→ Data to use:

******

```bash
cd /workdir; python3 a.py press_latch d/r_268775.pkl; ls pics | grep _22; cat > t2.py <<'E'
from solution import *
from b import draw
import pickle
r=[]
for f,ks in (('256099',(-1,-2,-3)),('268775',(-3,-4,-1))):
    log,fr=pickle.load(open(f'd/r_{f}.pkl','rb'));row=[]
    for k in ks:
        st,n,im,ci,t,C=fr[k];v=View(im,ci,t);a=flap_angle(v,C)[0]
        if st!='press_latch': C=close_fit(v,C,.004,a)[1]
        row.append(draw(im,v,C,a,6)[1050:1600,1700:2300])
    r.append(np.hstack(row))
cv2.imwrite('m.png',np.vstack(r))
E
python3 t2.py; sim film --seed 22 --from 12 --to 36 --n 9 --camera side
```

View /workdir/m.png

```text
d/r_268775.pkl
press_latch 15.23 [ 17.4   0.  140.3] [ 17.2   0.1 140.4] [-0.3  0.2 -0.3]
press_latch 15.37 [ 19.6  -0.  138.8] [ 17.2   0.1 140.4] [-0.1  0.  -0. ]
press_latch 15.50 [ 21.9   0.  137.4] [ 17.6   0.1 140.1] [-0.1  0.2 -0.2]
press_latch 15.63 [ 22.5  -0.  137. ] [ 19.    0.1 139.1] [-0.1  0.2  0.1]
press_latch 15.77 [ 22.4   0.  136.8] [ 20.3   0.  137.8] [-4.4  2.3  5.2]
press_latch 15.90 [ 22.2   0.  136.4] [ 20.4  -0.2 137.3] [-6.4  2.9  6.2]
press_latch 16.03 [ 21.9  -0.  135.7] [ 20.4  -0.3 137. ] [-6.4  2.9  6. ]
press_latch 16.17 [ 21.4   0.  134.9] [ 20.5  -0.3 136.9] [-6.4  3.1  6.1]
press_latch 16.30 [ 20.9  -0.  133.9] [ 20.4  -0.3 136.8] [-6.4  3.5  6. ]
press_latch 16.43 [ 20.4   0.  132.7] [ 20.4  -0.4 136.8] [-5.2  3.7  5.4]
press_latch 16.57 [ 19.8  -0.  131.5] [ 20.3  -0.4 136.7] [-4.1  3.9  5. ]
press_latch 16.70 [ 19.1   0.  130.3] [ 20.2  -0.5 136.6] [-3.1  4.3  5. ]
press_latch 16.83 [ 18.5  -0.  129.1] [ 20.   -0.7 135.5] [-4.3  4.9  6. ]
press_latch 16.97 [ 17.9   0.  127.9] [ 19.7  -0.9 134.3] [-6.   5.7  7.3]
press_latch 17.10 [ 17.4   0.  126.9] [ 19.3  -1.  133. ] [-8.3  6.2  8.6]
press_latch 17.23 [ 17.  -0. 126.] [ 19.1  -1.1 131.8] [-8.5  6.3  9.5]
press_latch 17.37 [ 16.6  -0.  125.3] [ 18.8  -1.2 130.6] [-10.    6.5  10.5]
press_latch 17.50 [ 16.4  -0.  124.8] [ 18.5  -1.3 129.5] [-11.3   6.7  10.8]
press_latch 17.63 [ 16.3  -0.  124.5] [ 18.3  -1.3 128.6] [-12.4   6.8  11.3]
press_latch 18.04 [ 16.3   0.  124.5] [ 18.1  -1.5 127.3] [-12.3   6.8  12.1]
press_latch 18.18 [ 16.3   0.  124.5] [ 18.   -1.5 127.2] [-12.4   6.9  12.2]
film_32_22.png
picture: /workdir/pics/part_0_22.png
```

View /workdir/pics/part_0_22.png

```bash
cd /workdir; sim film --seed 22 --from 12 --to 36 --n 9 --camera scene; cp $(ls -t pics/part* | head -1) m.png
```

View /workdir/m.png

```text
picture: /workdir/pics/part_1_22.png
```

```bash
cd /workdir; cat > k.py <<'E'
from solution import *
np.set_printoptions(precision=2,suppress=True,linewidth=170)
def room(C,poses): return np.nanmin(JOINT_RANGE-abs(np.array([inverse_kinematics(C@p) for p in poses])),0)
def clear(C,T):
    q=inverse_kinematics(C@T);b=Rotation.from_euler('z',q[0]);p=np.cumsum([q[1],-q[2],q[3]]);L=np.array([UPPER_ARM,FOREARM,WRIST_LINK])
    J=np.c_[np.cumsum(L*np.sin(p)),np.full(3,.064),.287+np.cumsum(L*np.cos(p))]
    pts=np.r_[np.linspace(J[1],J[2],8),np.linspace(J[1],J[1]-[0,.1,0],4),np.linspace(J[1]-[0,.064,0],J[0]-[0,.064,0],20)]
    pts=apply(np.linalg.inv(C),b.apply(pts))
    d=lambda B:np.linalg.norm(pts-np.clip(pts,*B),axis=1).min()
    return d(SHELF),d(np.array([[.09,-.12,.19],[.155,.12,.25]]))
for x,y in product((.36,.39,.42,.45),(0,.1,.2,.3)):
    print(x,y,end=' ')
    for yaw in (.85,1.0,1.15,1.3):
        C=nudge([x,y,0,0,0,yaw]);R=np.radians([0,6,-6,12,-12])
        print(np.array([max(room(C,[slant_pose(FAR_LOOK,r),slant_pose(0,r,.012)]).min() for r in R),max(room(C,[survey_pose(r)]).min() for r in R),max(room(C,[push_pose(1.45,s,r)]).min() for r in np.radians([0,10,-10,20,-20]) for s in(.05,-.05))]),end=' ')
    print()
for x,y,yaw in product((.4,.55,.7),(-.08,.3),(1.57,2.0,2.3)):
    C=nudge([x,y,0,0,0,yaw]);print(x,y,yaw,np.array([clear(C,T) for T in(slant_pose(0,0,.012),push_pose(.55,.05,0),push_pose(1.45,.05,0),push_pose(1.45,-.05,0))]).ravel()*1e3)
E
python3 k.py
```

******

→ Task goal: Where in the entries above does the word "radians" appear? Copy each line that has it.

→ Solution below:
        C=nudge([x,y,0,0,0,yaw]);R=np.radians([0,6,-6,12,-12])
        print(np.array([max(room(C,[slant_pose(FAR_LOOK,r),slant_pose(0,r,.012)]).min() for r in R),max(room(C,[survey_pose(r)]).min() for r in R),max(room(C,[push_pose(1.45,s,r)]).min() for r in np.radians([0,10,-10,20,-20]) for s in(.05,-.05))]),end=' ')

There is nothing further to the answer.